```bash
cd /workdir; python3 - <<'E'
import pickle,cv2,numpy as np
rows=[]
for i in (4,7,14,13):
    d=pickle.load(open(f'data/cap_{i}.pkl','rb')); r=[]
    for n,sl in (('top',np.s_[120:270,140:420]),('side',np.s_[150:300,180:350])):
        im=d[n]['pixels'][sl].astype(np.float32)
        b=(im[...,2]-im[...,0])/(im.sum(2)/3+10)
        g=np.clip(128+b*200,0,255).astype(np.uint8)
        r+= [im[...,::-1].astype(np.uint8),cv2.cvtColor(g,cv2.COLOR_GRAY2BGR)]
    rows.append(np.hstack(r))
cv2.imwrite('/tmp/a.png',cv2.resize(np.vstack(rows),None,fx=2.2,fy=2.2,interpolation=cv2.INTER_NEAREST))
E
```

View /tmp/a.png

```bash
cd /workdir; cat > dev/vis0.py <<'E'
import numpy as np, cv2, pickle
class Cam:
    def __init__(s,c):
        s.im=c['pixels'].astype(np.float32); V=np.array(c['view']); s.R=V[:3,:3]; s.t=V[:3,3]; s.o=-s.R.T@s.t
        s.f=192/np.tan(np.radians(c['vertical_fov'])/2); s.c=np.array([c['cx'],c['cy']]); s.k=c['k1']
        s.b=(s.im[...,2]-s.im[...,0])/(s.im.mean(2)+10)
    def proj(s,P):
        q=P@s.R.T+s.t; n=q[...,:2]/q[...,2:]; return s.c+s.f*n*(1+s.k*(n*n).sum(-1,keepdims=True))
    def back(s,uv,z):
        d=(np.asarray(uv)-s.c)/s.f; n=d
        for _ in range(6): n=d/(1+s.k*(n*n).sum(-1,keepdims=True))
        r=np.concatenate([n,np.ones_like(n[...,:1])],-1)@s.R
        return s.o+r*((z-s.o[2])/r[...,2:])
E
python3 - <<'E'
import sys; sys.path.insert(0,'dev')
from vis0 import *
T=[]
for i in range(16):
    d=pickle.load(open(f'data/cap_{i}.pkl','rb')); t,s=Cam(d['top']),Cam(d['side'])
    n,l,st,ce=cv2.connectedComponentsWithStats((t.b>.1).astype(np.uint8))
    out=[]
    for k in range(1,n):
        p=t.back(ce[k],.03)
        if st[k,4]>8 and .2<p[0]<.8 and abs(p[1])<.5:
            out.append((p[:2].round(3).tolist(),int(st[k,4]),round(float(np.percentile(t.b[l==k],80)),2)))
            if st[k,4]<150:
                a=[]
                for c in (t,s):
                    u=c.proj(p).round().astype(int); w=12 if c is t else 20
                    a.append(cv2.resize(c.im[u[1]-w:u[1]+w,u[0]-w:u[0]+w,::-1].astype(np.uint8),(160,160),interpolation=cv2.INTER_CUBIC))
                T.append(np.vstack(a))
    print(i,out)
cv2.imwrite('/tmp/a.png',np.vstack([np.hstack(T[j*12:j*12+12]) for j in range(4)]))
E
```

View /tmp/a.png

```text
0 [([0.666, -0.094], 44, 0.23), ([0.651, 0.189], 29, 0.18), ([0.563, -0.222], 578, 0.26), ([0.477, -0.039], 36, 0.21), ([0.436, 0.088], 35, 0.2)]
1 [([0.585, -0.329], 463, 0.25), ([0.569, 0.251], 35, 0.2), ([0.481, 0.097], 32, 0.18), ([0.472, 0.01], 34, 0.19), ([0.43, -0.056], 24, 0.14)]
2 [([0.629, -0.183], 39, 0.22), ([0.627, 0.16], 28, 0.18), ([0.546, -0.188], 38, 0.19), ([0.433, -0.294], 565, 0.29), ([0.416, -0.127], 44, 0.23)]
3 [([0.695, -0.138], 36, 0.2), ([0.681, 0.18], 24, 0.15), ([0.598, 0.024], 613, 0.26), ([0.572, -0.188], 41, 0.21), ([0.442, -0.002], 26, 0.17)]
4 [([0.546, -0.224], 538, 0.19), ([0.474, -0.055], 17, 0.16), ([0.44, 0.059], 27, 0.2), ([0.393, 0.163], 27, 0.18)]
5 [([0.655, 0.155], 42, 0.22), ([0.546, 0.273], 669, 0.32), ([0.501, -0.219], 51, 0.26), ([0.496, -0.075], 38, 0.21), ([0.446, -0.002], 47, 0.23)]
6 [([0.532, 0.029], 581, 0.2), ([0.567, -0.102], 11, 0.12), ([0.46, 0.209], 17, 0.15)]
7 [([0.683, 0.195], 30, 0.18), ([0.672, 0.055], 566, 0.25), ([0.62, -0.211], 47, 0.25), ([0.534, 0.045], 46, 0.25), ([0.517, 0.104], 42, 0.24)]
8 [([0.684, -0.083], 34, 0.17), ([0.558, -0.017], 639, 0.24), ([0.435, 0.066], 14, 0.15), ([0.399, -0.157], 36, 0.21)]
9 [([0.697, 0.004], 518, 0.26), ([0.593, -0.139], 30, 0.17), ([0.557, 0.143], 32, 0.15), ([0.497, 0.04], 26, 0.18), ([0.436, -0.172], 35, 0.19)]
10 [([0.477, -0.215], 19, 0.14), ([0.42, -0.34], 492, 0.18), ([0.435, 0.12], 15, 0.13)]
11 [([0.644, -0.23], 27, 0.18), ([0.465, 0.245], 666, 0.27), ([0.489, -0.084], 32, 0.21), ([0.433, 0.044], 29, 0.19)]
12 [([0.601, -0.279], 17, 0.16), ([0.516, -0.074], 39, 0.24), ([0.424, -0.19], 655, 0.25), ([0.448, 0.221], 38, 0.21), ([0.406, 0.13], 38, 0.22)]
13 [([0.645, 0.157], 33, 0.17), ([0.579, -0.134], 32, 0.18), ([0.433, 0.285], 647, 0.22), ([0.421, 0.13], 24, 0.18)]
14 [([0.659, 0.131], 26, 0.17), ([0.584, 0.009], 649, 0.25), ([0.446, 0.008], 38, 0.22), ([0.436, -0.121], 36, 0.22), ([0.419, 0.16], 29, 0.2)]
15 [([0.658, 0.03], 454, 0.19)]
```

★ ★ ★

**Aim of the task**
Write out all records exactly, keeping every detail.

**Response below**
```bash
cd /workdir; python3 - <<'E'
import pickle,cv2,numpy as np
rows=[]
for i in (4,7,14,13):
    d=pickle.load(open(f'data/cap_{i}.pkl','rb')); r=[]
    for n,sl in (('top',np.s_[120:270,140:420]),('side',np.s_[150:300,180:350])):
        im=d[n]['pixels'][sl].astype(np.float32)
        b=(im[...,2]-im[...,0])/(im.sum(2)/3+10)
        g=np.clip(128+b*200,0,255).astype(np.uint8)
        r+= [im[...,::-1].astype(np.uint8),cv2.cvtColor(g,cv2.COLOR_GRAY2BGR)]
    rows.append(np.hstack(r))
cv2.imwrite('/tmp/a.png',cv2.resize(np.vstack(rows),None,fx=2.2,fy=2.2,interpolation=cv2.INTER_NEAREST))
E
```

View /tmp/a.png

```bash
cd /workdir; cat > dev/vis0.py <<'E'
import numpy as np, cv2, pickle
class Cam:
    def __init__(s,c):
        s.im=c['pixels'].astype(np.float32); V=np.array(c['view']); s.R=V[:3,:3]; s.t=V[:3,3]; s.o=-s.R.T@s.t
        s.f=192/np.tan(np.radians(c['vertical_fov'])/2); s.c=np.array([c['cx'],c['cy']]); s.k=c['k1']
        s.b=(s.im[...,2]-s.im[...,0])/(s.im.mean(2)+10)
    def proj(s,P):
        q=P@s.R.T+s.t; n=q[...,:2]/q[...,2:]; return s.c+s.f*n*(1+s.k*(n*n).sum(-1,keepdims=True))
    def back(s,uv,z):
        d=(np.asarray(uv)-s.c)/s.f; n=d
        for _ in range(6): n=d/(1+s.k*(n*n).sum(-1,keepdims=True))
        r=np.concatenate([n,np.ones_like(n[...,:1])],-1)@s.R
        return s.o+r*((z-s.o[2])/r[...,2:])
E
python3 - <<'E'
import sys; sys.path.insert(0,'dev')
from vis0 import *
T=[]
for i in range(16):
    d=pickle.load(open(f'data/cap_{i}.pkl','rb')); t,s=Cam(d['top']),Cam(d['side'])
    n,l,st,ce=cv2.connectedComponentsWithStats((t.b>.1).astype(np.uint8))
    out=[]
    for k in range(1,n):
        p=t.back(ce[k],.03)
        if st[k,4]>8 and .2<p[0]<.8 and abs(p[1])<.5:
            out.append((p[:2].round(3).tolist(),int(st[k,4]),round(float(np.percentile(t.b[l==k],80)),2)))
            if st[k,4]<150:
                a=[]
                for c in (t,s):
                    u=c.proj(p).round().astype(int); w=12 if c is t else 20
                    a.append(cv2.resize(c.im[u[1]-w:u[1]+w,u[0]-w:u[0]+w,::-1].astype(np.uint8),(160,160),interpolation=cv2.INTER_CUBIC))
                T.append(np.vstack(a))
    print(i,out)
cv2.imwrite('/tmp/a.png',np.vstack([np.hstack(T[j*12:j*12+12]) for j in range(4)]))
E
```

View /tmp/a.png

```text
0 [([0.666, -0.094], 44, 0.23), ([0.651, 0.189], 29, 0.18), ([0.563, -0.222], 578, 0.26), ([0.477, -0.039], 36, 0.21), ([0.436, 0.088], 35, 0.2)]
1 [([0.585, -0.329], 463, 0.25), ([0.569, 0.251], 35, 0.2), ([0.481, 0.097], 32, 0.18), ([0.472, 0.01], 34, 0.19), ([0.43, -0.056], 24, 0.14)]
2 [([0.629, -0.183], 39, 0.22), ([0.627, 0.16], 28, 0.18), ([0.546, -0.188], 38, 0.19), ([0.433, -0.294], 565, 0.29), ([0.416, -0.127], 44, 0.23)]
3 [([0.695, -0.138], 36, 0.2), ([0.681, 0.18], 24, 0.15), ([0.598, 0.024], 613, 0.26), ([0.572, -0.188], 41, 0.21), ([0.442, -0.002], 26, 0.17)]
4 [([0.546, -0.224], 538, 0.19), ([0.474, -0.055], 17, 0.16), ([0.44, 0.059], 27, 0.2), ([0.393, 0.163], 27, 0.18)]
5 [([0.655, 0.155], 42, 0.22), ([0.546, 0.273], 669, 0.32), ([0.501, -0.219], 51, 0.26), ([0.496, -0.075], 38, 0.21), ([0.446, -0.002], 47, 0.23)]
6 [([0.532, 0.029], 581, 0.2), ([0.567, -0.102], 11, 0.12), ([0.46, 0.209], 17, 0.15)]
7 [([0.683, 0.195], 30, 0.18), ([0.672, 0.055], 566, 0.25), ([0.62, -0.211], 47, 0.25), ([0.534, 0.045], 46, 0.25), ([0.517, 0.104], 42, 0.24)]
8 [([0.684, -0.083], 34, 0.17), ([0.558, -0.017], 639, 0.24), ([0.435, 0.066], 14, 0.15), ([0.399, -0.157], 36, 0.21)]
9 [([0.697, 0.004], 518, 0.26), ([0.593, -0.139], 30, 0.17), ([0.557, 0.143], 32, 0.15), ([0.497, 0.04], 26, 0.18), ([0.436, -0.172], 35, 0.19)]
10 [([0.477, -0.215], 19, 0.14), ([0.42, -0.34], 492, 0.18), ([0.435, 0.12], 15, 0.13)]
11 [([0.644, -0.23], 27, 0.18), ([0.465, 0.245], 666, 0.27), ([0.489, -0.084], 32, 0.21), ([0.433, 0.044], 29, 0.19)]
12 [([0.601, -0.279], 17, 0.16), ([0.516, -0.074], 39, 0.24), ([0.424, -0.19], 655, 0.25), ([0.448, 0.221], 38, 0.21), ([0.406, 0.13], 38, 0.22)]
13 [([0.645, 0.157], 33, 0.17), ([0.579, -0.134], 32, 0.18), ([0.433, 0.285], 647, 0.22), ([0.421, 0.13], 24, 0.18)]
14 [([0.659, 0.131], 26, 0.17), ([0.584, 0.009], 649, 0.25), ([0.446, 0.008], 38, 0.22), ([0.436, -0.121], 36, 0.22), ([0.419, 0.16], 29, 0.2)]
15 [([0.658, 0.03], 454, 0.19)]
```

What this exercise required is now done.